Remember, though, that this calculation assumes the insurance company will keep their promise and not pull a disappearing act!

To find the value of the policy at the child's 65th birthday, we need to calculate the present value of all the payments made and the future value of the policy at age 65.

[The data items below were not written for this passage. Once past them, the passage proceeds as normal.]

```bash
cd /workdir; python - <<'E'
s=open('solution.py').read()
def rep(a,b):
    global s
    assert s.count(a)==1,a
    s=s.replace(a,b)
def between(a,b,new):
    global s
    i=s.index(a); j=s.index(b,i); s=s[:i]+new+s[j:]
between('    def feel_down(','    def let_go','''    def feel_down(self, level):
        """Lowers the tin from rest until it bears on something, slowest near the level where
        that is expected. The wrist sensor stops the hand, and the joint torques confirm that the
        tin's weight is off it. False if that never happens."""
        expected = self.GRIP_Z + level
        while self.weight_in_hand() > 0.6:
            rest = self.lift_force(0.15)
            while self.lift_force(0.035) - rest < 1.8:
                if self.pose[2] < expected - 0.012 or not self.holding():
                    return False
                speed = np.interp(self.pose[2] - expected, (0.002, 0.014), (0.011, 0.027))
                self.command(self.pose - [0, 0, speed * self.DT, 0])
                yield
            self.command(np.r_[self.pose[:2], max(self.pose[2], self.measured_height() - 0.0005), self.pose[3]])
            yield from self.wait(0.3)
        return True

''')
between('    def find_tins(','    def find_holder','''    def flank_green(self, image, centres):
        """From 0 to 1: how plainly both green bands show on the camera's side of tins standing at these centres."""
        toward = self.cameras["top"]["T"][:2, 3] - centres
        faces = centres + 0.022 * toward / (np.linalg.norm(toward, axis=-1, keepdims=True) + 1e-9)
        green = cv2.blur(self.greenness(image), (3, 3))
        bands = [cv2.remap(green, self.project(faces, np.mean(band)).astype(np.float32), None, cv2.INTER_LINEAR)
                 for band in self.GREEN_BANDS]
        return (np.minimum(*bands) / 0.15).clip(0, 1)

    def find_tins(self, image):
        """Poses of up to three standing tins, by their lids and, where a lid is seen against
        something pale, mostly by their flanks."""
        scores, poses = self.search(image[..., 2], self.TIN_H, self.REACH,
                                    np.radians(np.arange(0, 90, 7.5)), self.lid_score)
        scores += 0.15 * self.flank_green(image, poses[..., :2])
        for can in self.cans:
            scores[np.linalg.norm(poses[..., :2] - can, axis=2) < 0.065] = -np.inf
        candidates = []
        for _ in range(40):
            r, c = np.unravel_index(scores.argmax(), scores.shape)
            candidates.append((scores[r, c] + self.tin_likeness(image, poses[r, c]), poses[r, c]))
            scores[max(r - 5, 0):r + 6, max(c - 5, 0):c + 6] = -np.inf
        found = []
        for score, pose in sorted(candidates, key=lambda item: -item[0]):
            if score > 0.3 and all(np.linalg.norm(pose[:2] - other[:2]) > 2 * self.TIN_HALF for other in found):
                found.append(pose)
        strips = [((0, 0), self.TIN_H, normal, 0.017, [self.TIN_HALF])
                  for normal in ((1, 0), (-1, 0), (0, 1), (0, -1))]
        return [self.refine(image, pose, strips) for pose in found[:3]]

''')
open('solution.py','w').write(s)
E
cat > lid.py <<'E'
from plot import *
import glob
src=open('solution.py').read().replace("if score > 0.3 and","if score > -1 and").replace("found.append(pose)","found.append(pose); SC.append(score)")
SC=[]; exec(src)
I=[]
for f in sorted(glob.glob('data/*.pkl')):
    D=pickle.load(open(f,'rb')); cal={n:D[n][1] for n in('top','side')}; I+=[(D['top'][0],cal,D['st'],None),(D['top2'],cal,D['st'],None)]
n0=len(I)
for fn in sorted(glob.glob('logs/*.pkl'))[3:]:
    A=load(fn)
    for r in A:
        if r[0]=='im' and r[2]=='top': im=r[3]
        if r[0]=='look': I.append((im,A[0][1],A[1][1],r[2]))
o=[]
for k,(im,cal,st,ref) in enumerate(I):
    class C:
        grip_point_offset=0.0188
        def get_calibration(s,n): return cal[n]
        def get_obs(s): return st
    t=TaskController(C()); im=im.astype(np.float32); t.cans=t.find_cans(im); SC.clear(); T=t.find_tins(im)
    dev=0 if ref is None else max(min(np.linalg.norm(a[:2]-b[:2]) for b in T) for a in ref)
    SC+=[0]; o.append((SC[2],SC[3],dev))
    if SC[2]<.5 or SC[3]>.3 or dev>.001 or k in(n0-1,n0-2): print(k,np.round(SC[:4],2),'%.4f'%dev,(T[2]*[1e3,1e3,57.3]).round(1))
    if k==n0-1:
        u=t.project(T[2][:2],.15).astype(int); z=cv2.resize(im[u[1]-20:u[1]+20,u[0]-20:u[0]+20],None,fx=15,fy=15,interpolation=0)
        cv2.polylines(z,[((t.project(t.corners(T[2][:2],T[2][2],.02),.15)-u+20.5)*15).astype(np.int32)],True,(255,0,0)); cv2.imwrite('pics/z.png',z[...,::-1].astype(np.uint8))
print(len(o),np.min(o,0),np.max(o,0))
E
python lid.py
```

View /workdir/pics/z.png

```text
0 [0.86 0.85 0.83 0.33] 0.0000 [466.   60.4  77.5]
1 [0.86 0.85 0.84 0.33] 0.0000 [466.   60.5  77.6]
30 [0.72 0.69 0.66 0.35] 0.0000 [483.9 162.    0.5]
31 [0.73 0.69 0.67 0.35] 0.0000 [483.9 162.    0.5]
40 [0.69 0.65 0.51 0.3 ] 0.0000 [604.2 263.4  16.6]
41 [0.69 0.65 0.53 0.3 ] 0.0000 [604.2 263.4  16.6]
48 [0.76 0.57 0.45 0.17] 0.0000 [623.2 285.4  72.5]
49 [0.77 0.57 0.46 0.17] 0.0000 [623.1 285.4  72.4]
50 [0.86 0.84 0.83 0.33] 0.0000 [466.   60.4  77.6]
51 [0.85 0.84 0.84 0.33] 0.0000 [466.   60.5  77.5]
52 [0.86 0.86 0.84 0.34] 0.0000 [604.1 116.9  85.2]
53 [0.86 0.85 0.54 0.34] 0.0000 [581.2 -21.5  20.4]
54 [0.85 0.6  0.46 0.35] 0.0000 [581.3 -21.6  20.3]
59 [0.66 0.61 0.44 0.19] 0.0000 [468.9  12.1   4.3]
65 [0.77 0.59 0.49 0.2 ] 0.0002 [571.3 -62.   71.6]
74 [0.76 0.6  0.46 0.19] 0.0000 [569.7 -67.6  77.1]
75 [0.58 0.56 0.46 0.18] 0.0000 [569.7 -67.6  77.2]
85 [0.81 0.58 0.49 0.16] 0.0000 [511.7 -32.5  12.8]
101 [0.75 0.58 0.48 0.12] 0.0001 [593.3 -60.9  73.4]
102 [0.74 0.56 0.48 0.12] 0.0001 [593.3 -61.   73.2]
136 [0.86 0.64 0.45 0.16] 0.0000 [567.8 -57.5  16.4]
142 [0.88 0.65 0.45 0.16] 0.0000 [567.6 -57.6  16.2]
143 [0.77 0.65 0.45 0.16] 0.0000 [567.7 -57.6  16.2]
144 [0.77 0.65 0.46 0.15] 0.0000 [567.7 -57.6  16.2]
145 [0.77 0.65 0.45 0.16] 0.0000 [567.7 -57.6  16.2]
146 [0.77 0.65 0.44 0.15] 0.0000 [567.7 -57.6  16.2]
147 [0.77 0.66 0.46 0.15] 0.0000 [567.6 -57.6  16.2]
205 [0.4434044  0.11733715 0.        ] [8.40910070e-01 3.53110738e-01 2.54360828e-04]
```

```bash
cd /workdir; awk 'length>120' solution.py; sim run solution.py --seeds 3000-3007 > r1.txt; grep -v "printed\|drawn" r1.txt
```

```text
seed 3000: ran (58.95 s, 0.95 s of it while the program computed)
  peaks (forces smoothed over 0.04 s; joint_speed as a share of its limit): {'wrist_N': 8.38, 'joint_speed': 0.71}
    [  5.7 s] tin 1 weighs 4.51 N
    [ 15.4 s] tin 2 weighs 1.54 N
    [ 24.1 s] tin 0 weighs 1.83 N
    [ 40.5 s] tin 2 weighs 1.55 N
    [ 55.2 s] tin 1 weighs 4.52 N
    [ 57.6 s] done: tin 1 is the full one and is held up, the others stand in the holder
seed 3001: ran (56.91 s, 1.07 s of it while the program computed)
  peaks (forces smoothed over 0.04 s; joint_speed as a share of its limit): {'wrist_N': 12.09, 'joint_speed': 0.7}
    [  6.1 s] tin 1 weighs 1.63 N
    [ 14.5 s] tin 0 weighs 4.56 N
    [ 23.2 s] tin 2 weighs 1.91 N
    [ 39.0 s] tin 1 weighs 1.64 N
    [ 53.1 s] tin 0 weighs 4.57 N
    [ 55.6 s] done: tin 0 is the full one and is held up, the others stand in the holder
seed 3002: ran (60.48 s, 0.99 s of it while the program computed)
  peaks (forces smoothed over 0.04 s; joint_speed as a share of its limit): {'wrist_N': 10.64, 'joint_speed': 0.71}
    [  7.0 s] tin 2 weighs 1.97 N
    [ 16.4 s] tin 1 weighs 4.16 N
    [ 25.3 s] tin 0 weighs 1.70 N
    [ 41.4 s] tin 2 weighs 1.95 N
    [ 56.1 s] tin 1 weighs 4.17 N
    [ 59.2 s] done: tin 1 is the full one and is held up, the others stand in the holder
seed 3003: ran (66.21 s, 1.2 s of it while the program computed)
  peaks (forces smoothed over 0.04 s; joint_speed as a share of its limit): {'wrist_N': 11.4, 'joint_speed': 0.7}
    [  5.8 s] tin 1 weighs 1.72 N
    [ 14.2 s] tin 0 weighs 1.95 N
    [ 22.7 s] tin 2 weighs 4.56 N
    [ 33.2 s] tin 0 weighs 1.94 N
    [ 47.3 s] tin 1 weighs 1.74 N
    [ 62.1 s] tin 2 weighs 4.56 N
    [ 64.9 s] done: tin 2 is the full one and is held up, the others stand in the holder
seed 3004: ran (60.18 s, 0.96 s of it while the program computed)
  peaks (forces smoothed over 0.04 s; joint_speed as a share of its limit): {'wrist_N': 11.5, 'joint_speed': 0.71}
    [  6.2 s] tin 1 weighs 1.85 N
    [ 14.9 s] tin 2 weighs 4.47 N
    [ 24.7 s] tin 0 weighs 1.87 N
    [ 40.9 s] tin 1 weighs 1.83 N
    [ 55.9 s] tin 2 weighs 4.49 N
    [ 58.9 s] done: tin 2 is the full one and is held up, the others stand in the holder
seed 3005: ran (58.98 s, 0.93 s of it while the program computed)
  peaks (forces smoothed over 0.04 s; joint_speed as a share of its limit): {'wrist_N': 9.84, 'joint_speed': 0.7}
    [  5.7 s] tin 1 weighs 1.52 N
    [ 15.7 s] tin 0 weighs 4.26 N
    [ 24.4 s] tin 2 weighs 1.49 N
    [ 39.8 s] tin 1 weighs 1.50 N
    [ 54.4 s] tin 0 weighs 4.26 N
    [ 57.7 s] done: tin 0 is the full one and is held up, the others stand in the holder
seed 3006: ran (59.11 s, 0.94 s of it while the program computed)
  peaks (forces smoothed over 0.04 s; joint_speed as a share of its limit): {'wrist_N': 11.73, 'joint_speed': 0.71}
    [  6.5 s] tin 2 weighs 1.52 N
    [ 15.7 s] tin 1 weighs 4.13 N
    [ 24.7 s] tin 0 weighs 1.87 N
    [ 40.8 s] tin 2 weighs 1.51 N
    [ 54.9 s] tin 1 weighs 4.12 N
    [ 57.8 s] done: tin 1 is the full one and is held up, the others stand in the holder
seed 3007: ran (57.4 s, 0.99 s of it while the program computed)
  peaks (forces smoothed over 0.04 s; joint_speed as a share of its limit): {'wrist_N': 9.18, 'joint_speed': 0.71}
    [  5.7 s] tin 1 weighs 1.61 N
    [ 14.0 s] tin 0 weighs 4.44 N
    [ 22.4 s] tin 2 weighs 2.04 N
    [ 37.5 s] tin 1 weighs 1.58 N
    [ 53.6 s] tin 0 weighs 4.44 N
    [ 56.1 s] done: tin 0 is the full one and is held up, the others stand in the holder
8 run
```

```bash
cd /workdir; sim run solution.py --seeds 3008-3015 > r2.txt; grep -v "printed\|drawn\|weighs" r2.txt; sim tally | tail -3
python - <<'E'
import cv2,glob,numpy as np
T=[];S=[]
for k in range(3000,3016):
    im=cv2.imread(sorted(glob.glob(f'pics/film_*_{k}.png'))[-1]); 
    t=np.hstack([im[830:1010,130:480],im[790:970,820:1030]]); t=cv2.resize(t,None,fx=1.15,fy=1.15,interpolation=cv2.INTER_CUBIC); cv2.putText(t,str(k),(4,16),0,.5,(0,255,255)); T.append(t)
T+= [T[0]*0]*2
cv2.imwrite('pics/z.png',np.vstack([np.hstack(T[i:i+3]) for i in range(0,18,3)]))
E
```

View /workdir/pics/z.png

First, let's calculate the present value of the six payments made by the parent. We will use the formula for the present value of an annuity:

PV = PMT * ((1 - (1 + r)^-n) / r)

Where:
PV = Present value
PMT = Payment amount
r = Interest rate per period
n = Number of periods

For the first six years, the interest rate is 12 percent, so r = 12% = 0.12.
Let's calculate the present value of the payments up to the sixth birthday:

PV_payments = (920 * ((1 - (1 + 0.12)^-6) / 0.12)) +
(920 * ((1 - (1 + 0.12)^-5) / 0.12)) +
(1020 * ((1 - (1 + 0.12)^-4) / 0.12)) +
(1020 * ((1 - (1 + 0.12)^-3) / 0.12)) +
(1120 * ((1 - (1 + 0.12)^-2) / 0.12)) +
(1120 * ((1 - (1 + 0.12)^-1) / 0.12))

After the sixth birthday, the interest rate changes to 7 percent, so r = 7% = 0.07.
Now, let's calculate the value of the policy at the child's 65th birthday, using the future value formula:

FV = PV * (1 + r)^n

Where:
FV = Future value
PV = Present value
r = Interest rate per period
n = Number of periods

We will calculate the future value for a period of 59 years, from the child's 6th birthday to their 65th birthday:

FV_policy = PV_payments * (1 + 0.07)^59

Finally, we will add the future value of the policy to the value of the payments made:
Value_at_65 = FV_policy + 430,000

Now, we can calculate the value of the policy at the child's 65th birthday by plugging in the values and calculating the equation.